Вернувшись из редакторского кабинета в свою комнату, я долго сидел за столом, молча разглядывая висящий на стене передо мной календарь. Потом мое внимание привлек многокрасочный дневник с репродукциями фресок Аджанты, присланный мне кем-то в подарок по случаю Нового года. Несколько минут я перелистывал его, всматриваясь в яркие картинки. И вдруг вспомнил, что в половине одиннадцатого обещал позвонить Сушаме. Я машинально поднял телефонную трубку и, еще не представляя себе, что хочу ей сказать, стал медленно набирать ее номер — четыре… пять… пять… четыре… Но… не добрав последних цифр, я положил трубку обратно. Затем отодвинул в сторону дневник, откинулся к спинке стула и опять, потирая одну ладонь об другую, принялся разглядывать настенный календарь. Подумал, взял лист бумаги, что-то хотел написать, но перо безвольно замерло над первой же строкой. Опять поднял трубку телефона и опять положил ее на место, не набрав даже и трех первых цифр… И тут же вскочил со стула. Мне казалось, что я непременно должен куда-то пойти. Уже на ходу я взял со стола дневник с яркими картинками. Видимо, я намеревался кому-то подарить его… Спустившись вниз по лестнице, я приостановился на тротуаре, лихорадочно соображая: куда же это я направляюсь? Ради какого дела ушел из редакции? Может быть, я должен был пойти в Консикьюшн-хаус? Но ведь тогда следовало прежде предупредить Сушаму по телефону?
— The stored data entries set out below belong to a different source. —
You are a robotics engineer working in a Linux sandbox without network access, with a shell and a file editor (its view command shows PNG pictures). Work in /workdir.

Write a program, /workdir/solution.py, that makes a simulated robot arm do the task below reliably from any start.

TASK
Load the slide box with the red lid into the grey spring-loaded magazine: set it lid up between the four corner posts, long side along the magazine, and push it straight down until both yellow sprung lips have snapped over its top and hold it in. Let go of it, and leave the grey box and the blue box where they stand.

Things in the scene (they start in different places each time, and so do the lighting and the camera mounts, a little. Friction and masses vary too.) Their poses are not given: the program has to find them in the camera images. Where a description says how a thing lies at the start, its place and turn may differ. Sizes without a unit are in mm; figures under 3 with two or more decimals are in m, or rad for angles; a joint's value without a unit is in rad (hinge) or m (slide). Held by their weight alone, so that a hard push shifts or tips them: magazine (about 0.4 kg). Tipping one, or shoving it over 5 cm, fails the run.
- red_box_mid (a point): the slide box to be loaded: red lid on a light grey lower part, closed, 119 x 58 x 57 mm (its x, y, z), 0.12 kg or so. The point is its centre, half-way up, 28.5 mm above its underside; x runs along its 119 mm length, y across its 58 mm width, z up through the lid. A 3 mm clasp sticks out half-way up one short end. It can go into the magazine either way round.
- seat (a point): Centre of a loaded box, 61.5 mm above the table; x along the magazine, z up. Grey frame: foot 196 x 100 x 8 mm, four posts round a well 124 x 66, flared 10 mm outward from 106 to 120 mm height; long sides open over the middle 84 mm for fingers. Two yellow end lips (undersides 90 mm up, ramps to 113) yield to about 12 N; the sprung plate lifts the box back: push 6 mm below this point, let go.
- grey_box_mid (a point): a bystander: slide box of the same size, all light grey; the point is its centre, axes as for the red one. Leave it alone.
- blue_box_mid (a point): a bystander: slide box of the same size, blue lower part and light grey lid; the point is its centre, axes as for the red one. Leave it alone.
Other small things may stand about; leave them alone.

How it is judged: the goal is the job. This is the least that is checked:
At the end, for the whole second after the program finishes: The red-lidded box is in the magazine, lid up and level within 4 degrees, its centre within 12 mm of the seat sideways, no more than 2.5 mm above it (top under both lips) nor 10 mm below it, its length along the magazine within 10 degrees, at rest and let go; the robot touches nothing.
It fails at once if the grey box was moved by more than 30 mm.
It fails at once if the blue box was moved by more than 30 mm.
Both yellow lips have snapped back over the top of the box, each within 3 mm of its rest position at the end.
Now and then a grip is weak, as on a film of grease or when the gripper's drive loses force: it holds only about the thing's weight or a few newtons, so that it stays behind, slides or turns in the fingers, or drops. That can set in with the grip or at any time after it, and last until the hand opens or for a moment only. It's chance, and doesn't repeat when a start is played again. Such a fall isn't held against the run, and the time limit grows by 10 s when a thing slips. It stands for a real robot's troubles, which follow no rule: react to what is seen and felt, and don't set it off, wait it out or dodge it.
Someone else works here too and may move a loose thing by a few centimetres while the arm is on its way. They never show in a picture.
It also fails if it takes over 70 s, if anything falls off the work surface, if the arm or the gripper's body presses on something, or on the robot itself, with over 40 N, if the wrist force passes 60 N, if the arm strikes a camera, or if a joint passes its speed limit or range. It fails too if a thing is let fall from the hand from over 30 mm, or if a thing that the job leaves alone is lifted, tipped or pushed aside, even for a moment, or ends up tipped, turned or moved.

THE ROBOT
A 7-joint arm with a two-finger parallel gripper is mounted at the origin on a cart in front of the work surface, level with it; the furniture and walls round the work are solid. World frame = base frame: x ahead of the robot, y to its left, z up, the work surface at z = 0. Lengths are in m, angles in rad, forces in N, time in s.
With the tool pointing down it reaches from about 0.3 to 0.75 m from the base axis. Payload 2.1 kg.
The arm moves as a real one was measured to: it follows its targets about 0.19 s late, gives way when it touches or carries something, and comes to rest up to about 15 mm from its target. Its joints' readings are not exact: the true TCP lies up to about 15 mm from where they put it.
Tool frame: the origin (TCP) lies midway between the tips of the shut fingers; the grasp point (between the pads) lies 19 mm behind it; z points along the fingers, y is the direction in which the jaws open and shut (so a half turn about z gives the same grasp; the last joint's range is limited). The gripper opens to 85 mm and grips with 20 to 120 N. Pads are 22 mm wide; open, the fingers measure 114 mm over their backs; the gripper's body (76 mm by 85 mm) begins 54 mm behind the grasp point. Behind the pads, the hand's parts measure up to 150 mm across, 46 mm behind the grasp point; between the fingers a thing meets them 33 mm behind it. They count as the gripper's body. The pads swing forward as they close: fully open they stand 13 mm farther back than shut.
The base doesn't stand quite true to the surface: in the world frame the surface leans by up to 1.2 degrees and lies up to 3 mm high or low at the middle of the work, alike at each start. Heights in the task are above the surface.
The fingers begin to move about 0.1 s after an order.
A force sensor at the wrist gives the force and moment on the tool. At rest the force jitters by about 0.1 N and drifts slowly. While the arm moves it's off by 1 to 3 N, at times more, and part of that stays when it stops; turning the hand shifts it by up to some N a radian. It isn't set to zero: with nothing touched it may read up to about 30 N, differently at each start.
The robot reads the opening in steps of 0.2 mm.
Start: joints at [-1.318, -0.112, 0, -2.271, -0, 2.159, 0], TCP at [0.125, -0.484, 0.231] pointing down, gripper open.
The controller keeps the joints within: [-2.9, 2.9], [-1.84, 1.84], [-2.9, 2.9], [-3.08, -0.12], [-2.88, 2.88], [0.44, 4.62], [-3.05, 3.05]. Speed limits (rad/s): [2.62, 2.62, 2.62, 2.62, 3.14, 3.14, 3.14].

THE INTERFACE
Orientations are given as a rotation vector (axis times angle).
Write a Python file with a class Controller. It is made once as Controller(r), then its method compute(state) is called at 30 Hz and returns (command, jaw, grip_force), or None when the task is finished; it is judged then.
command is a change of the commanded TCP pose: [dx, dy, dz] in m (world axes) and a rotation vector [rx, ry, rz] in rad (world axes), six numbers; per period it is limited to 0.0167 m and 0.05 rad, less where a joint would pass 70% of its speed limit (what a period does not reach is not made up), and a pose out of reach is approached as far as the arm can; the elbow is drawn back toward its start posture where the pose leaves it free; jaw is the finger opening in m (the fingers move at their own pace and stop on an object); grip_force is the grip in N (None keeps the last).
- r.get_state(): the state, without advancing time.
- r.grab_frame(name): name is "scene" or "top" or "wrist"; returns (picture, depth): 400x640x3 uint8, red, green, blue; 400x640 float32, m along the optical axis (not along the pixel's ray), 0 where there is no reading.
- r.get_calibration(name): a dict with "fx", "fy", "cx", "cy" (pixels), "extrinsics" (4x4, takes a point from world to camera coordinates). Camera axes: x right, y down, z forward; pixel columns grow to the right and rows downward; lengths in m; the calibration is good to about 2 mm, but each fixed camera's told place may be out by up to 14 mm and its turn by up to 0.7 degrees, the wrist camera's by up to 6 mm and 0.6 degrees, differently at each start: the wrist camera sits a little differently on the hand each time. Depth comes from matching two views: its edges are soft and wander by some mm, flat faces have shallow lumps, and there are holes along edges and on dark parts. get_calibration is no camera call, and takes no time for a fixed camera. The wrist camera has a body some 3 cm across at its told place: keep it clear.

Подняв руку, я остановил проезжавшее мимо такси. Водитель-сикх, включив счетчик, выжидающе взглянул на меня, но я все еще о чем-то раздумывал. Потом наконец молча открыл дверцу и сел на заднее сиденье. Сардар-джи снова посмотрел мне в лицо и спросил:

— Куда прикажете, сахиб?

Напрягшись и сжав кулаки, я тихо произнес:

— В Мясницкий городок.

И разжал пальцы.

Водитель был, видно, новичок в своем деле. Он повернулся ко мне и переспросил:

— В какой городок?

— В поселок Харпхульсингх, — пояснил я и сел поудобнее.

— Поселок Харпхульсингх? — недоумевающе протянул сардар. — Где это, сахиб?

— Барах-тути, Садар-базар, — уже с раздражением буркнул я.

Сардар включил мотор. Когда такси рывком двинулось с места, я озабоченно взглянул на дневник, лежавший у меня на коленях, — не соскользнул ли от толчка на пол?

Мы ехали по Челмсфорд-роуд. Затем машина миновала мост и покатилась по Кутб-роуд. Я глубоко вздохнул — былое напряжение все ощутимей рассеивалось в моей душе, и я с облегчением откинулся к самой спинке сиденья.